Kara kara düşünceler, derken bir öfke;

ağlamaklı bir haldeyken,

birdenbire taşkın bir sevinç.

Kitapları karıştırırken bakarım,

dün içinde türlü güzellikler bulduğum,

oldukça coştuğum bir yer,

bugün bir şey demez olmuş bana.

Eviririm, çeviririm, orasını burasını okurum...

Nafile!

O sayfalar boşalmış,

yabancılaşmıştır artık benim için.

Kendi yazılarımda bile her zaman,

ilk duyduğum düşündüğüm şeyleri bulamam.

“Burada ne demek istemişim acaba?” derim;

değiştiririm çok kez ve

yitirdiğim ilk anlamın yerine

ondan değersiz bir yenisini koyduğum olur.

Aynı yolda bir gider bir gelirim:

Düşüncem her zaman ileri götürmüyor beni;

bir o yana, bir bu yana yalpalıyor, gelişigüzel.“


Bugün karşıma çıkan bu satırlarda,

içinde kendimi bulduğum

ve yalnız hissetmediğim harika bir anlatımla karşılaştım.

Montaigne’in Denemeler kitabından kendine olan yolculuğu,

acılarını ve bunlar karşısındaki duruşunu çok güzel anlatmış.

Tam bir hayat dersi niteliğinde, başucu kitabı.

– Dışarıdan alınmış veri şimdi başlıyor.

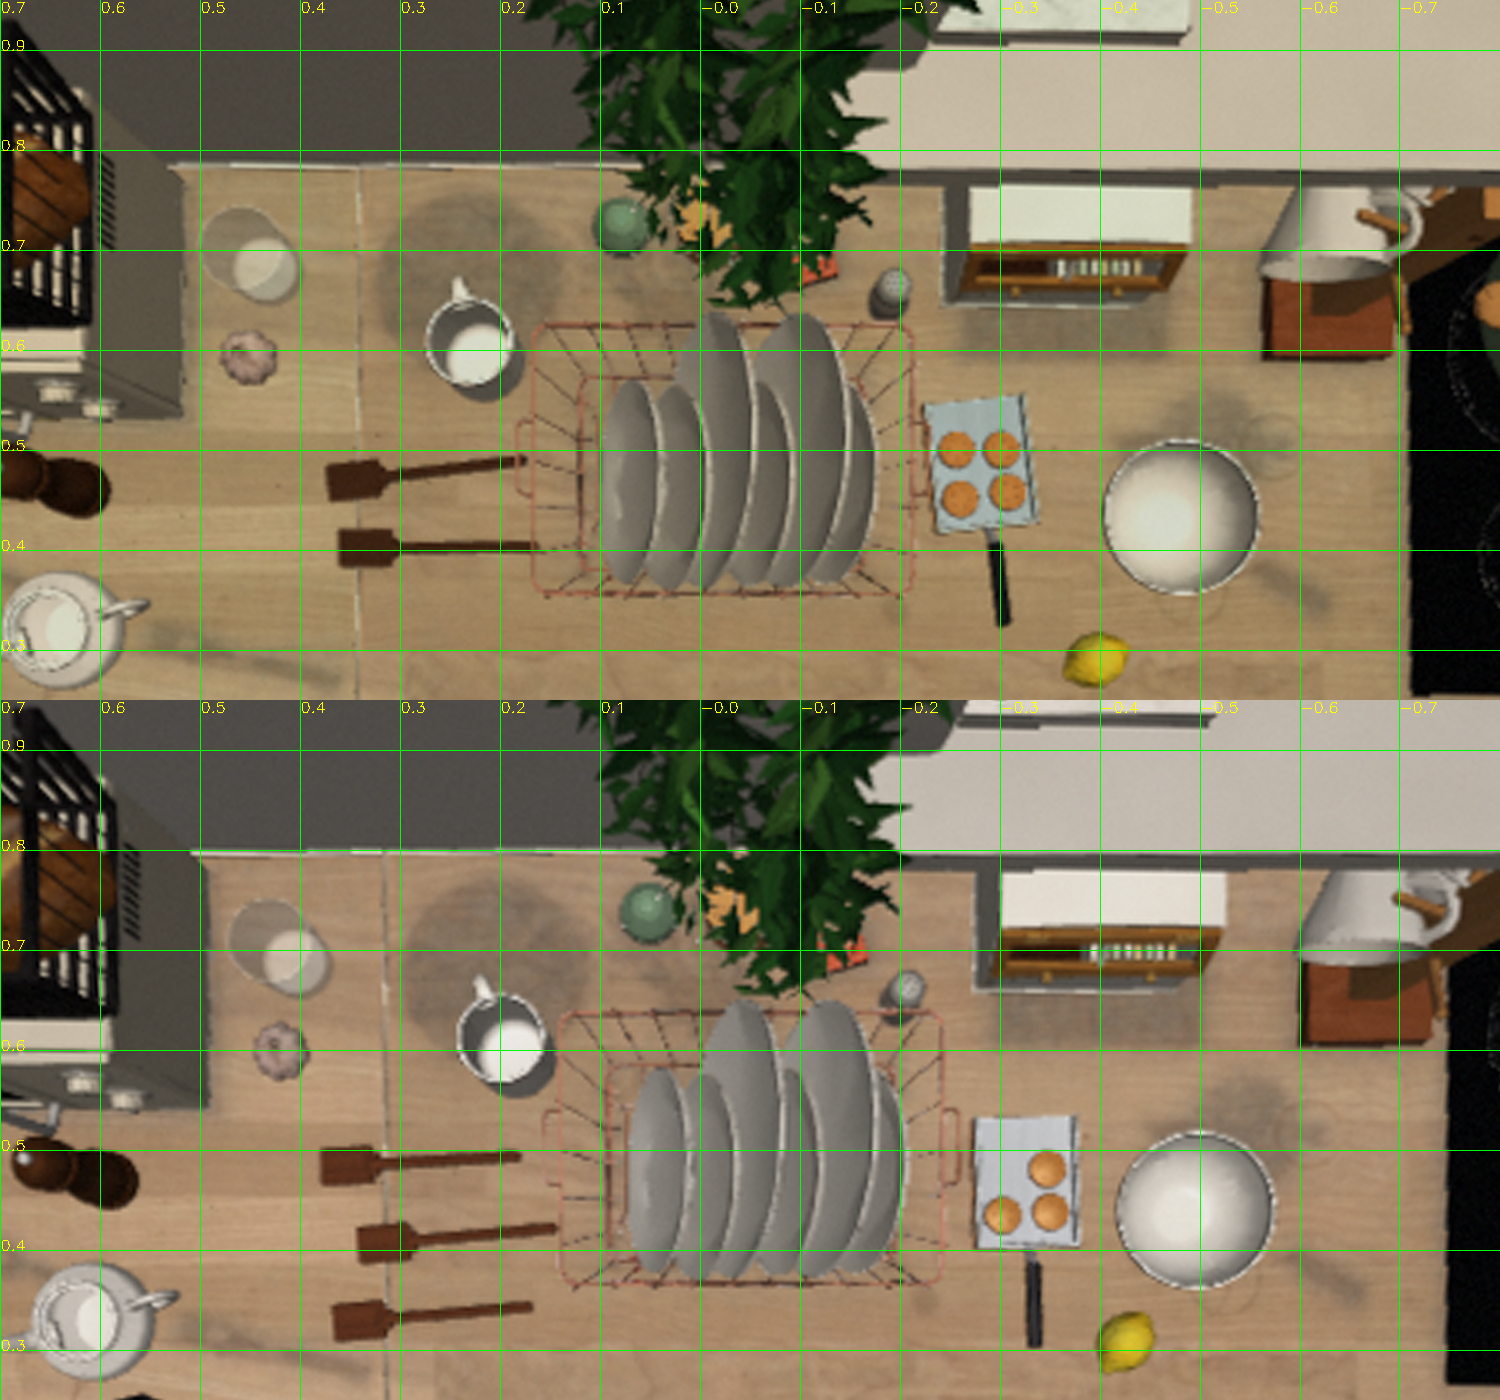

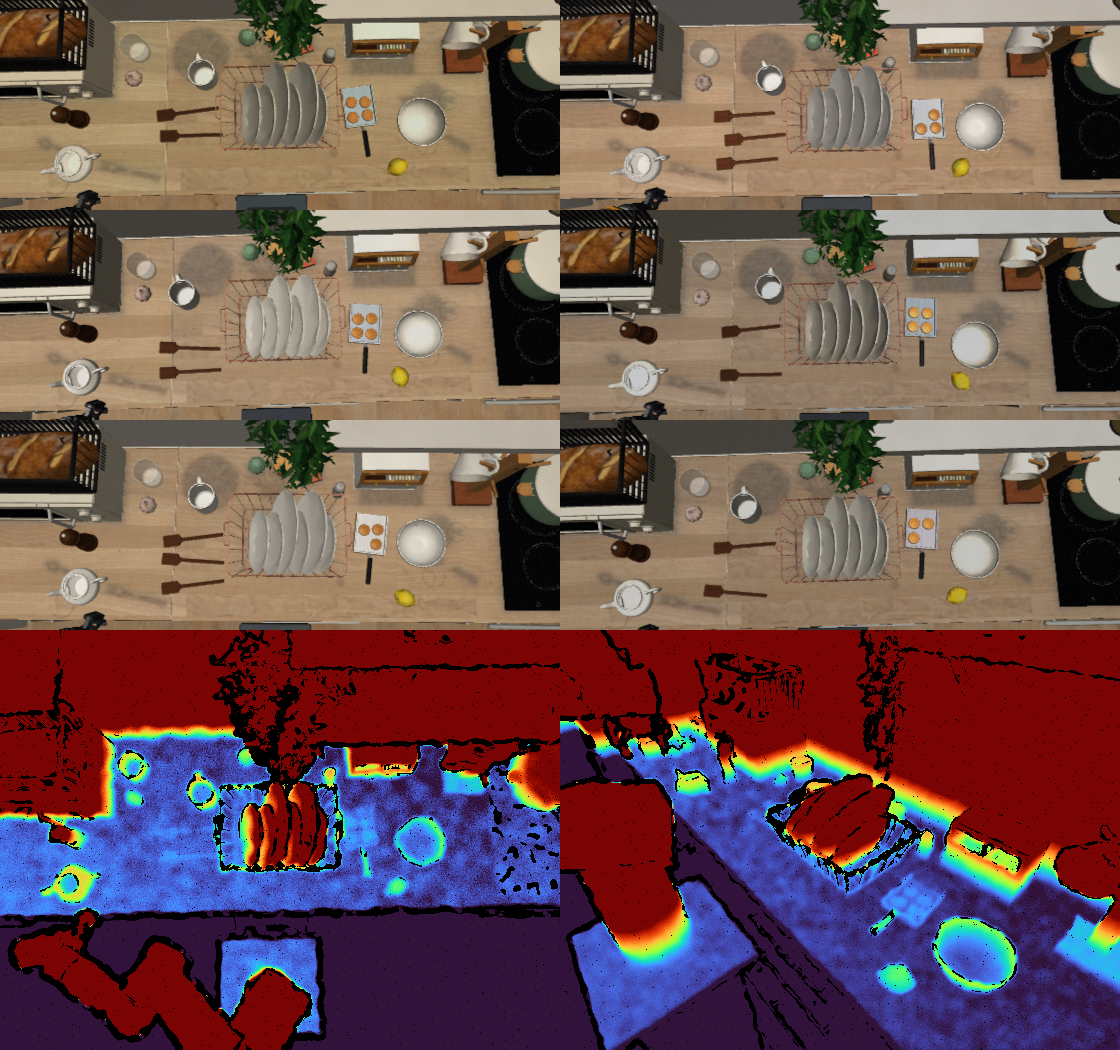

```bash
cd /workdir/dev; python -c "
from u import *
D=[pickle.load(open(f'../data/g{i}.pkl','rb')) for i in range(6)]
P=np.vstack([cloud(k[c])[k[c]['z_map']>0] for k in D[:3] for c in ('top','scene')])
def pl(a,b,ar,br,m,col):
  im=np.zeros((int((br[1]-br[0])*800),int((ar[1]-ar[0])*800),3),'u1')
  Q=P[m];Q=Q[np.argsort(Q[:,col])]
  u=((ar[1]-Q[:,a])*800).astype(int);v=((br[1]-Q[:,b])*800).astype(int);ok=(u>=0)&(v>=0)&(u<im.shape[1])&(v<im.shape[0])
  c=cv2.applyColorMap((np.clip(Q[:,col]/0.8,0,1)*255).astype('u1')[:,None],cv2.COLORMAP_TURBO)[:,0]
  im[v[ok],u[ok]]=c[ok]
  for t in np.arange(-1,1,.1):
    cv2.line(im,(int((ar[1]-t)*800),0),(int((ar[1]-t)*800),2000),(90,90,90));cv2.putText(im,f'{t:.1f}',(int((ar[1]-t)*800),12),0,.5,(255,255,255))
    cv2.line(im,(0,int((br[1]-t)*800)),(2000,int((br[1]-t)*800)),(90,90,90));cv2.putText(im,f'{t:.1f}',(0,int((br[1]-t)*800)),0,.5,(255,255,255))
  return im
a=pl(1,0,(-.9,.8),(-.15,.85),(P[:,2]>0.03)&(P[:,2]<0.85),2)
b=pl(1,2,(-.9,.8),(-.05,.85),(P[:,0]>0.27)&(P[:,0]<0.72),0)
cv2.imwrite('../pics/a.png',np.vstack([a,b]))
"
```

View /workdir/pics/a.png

Başımıza gelen olaylar karşısında ya da ilişki kırılmalarında

en güzel yapılan şey, karşı tarafı suçlamaktır.

Çok az kişi kendisine dönüp

“Acaba ben mi hatalıyım?” der.

O yıllarda Montaigne altı yaşına kadar

çok rahat ve tamamen istekleri doğrultusunda eğitim almış.

Okula başladığında ise, ezberinin iyi olmaması ve

baskıcı eğitim düzeni onu rahatsız etmiş.

Buna rağmen ailesi,

Alman eğitmenler tarafından iyi bir eğitim aldırmış, onu yönlendirmişti.

Bir bilgiyi ezberlemenin, o kişiyi bilgili yapmadığını;

o kişinin sadece hafızasının iyi olduğunu savunmuştu.

Kendisinin ezber sorununu da lehine bir özellik olarak görmüş,

tek bir düşüncenin peşinden koşmadığını

ve yeni arayışlarla kendisini geliştirdiğini dile getirmişti.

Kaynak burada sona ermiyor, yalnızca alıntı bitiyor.